I tried my uncle at the dinner table, well after Kitchen had served up his favorite dinner, before
the plates had disappeared from the endlessly long table.
Kitchen, who was never as accommodating as you’d think a Caster kitchen might be, seemed
to know it was important and did everything I asked and more. When I walked downstairs, I found
flickering candelabras and the scent of jasmine in the air. With a flutter of my fingers, orchids and
tiger lilies bloomed across the length of the table. I fluttered them again, and my viola appeared in
the corner of the room.
I stared at it, and it began to play Paganini. A favorite of my uncle’s.
Perfect.
I looked down at my grubby jeans and Ethan’s faded sweatshirt. I closed my eyes as my hair
began to weave itself into a thick French braid. When I opened them again, I was dressed for
dinner.
A simple black cocktail dress, the one Uncle Macon bought me last summer in Rome. I
touched my neck, and the silver crescent moon necklace he gave me for the winter formal appeared
at the base of my throat.
Ready.
“Uncle M? Dinnertime—” I called out into the hall, but he was already there next to me,
appearing as swiftly as if he was still an Incubus and could rip through space and time whenever he
wanted. Old habits died hard.
“Beautiful, Lena. I find the shoes an especially nice touch.” I looked down and noticed my
raggedy black Converse still on my feet. So much for dressing for dinner.

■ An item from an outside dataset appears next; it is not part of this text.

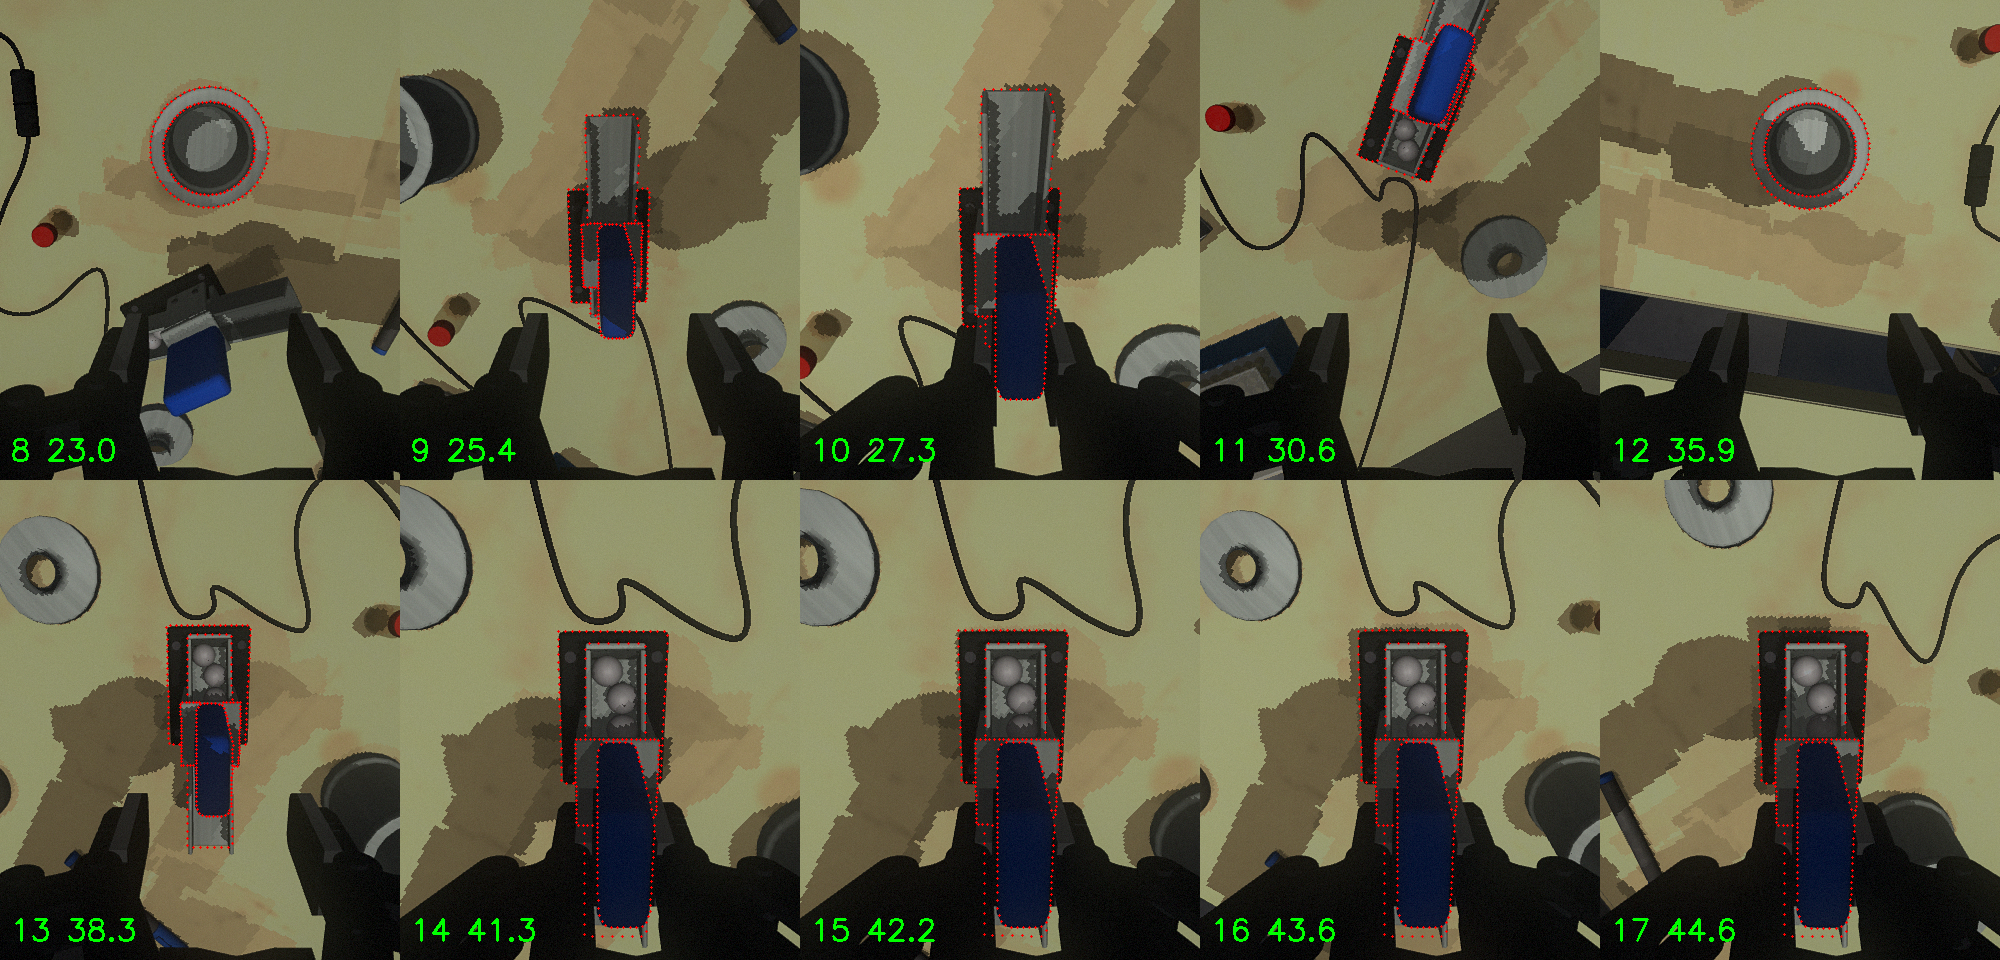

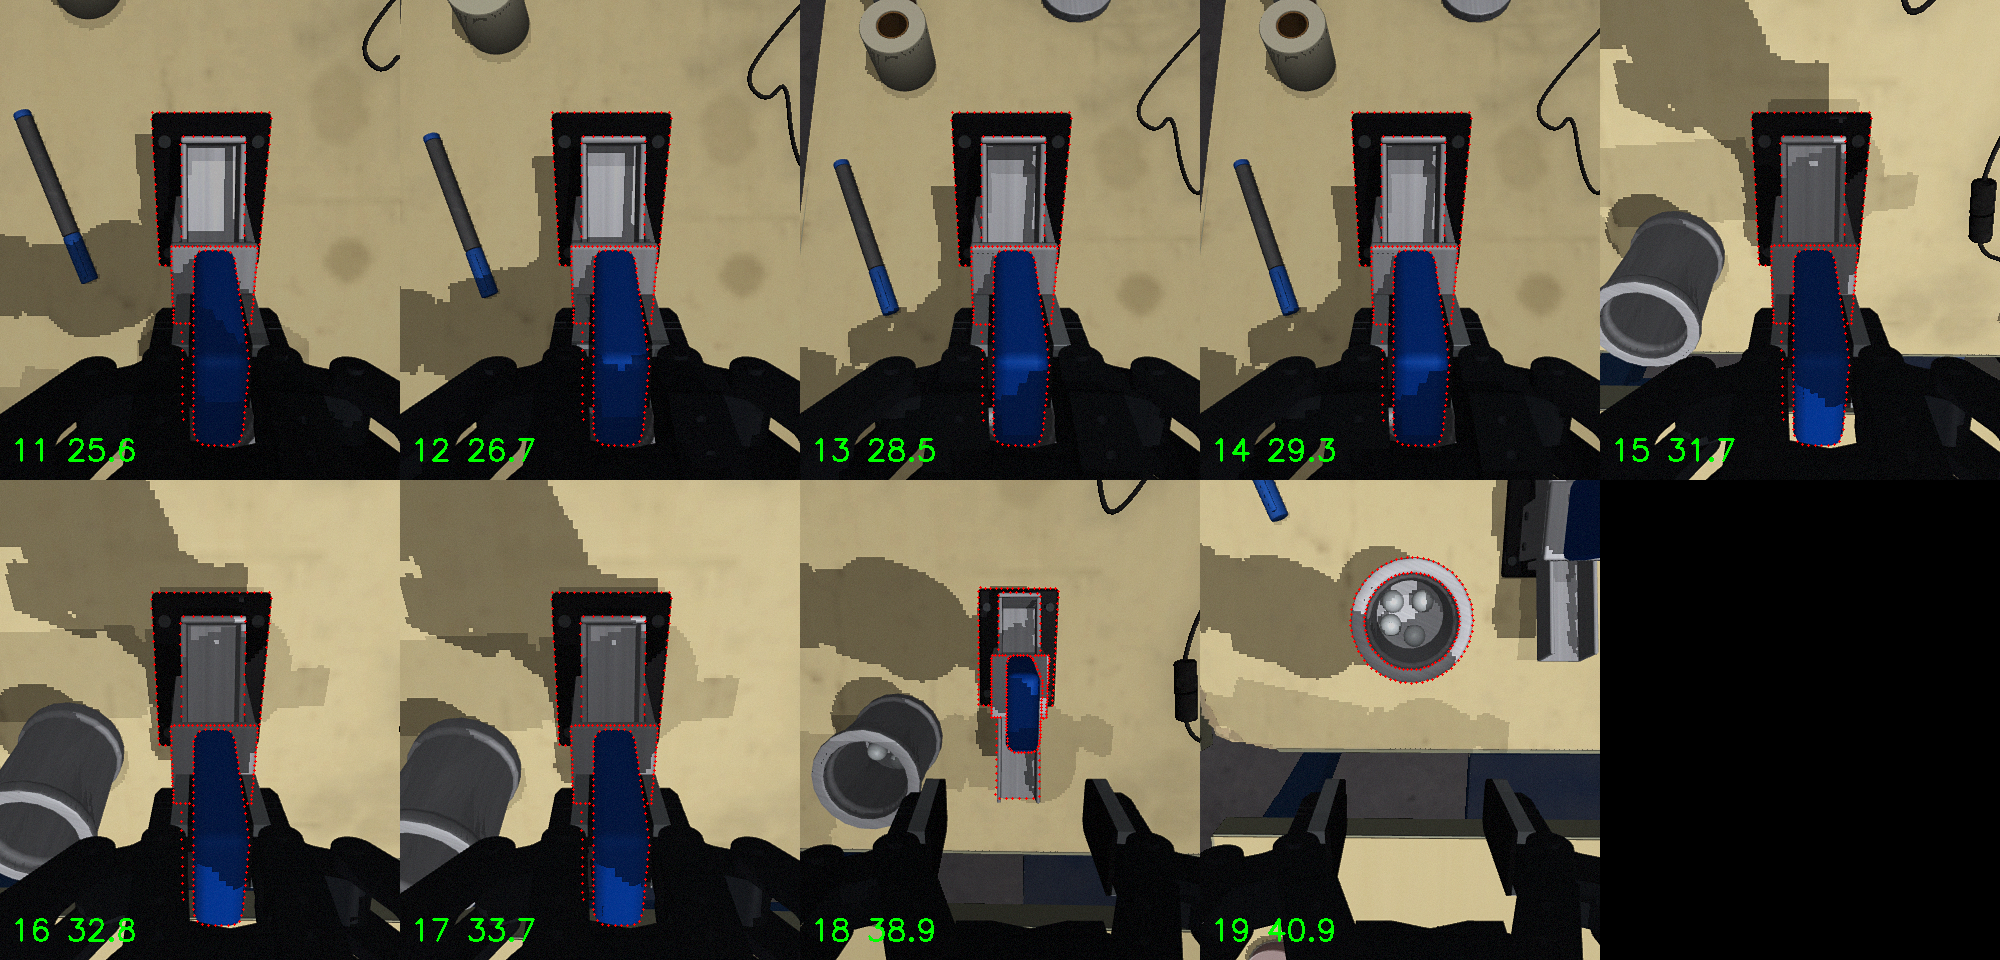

I shrugged and followed him to the table.
Fillet of sea bass with baby fennel. Warm lobster tail. Scallops carpaccio. Grilled peaches
soaked in port. I had no appetite, especially not for food you could only find at a five-star restaurant
on the Champs-Élysées in Paris—where Uncle Macon took me at every opportunity—but he ate
happily for the better part of an hour.
One thing about former Incubuses: They really appreciate Mortal food.
“What is it?” my uncle finally said, over a forkful of lobster.
“What’s what?” I put down my fork.
“This.” He gestured at the spread of silver platters between us, pulling the shiny dome off one
overflowing with steaming, spicy oysters. “And this.” He looked pointedly at my viola, still playing
softly. “Paganini, of course. Am I really that predictable?”
I avoided his eyes. “It’s called dinner. You eat it. Which you seem to have no problem doing,
by the way.” I grabbed a ridiculous flagon of ice water—where Kitchen found some of our
tableware, I’d never know—before he could say anything else.
“This is not dinner. This is, as Mark Antony would say, a tantalizing table of treason. Or
perhaps treachery.” He swallowed another bite of lobster. “Or perhaps both, if Mark Antony were a
fan of alliteration.”
“No treason.” I smiled. He smiled back, waiting. My uncle was many things—a snob, for one
—but he wasn’t a fool. “Just a simple request.”
He set down his wineglass, heavy on the linen tablecloth. I waved a finger, and the glass filled
itself.Insurance, I thought.
“Absolutely not,” said Uncle Macon.
“I haven’t asked you anything.”
“Whatever it is, no. The wine proves it. The last straw. The final pheasant feather on the
proverbial fluffy feather bed.”
“So you’re saying Mark Antony isn’t the only fan of alliteration?” I asked.
“Out with it. Now.”
I pulled the matchbook cover out of my pocket and pushed it across the table so he could see
it.
“Abraham?”
I nodded.
“And this is in New Orleans?”
I nodded again. He handed me back the matchbook, dabbing at his mouth with his linen napkin.
“No.” He returned to the wine.
“No? You were the one who agreed with me. You were the one who said we could find him
ourselves.”
“I did. And I will find him while you remain locked safely in your room, like the nice little girl
you should be. You’re not going to New Orleans alone.”
“New Orleans is the problem?” I was stunned. “Not your ancient-but-deadly Incubus ancestor
who tried to kill us on more than one occasion?”
“That and New Orleans. Your grandmother wouldn’t hear of it, even if I said yes.”
“She wouldn’t hear of it? Or she shouldn’t hear of it?”
He lifted an eyebrow. “I beg your pardon?”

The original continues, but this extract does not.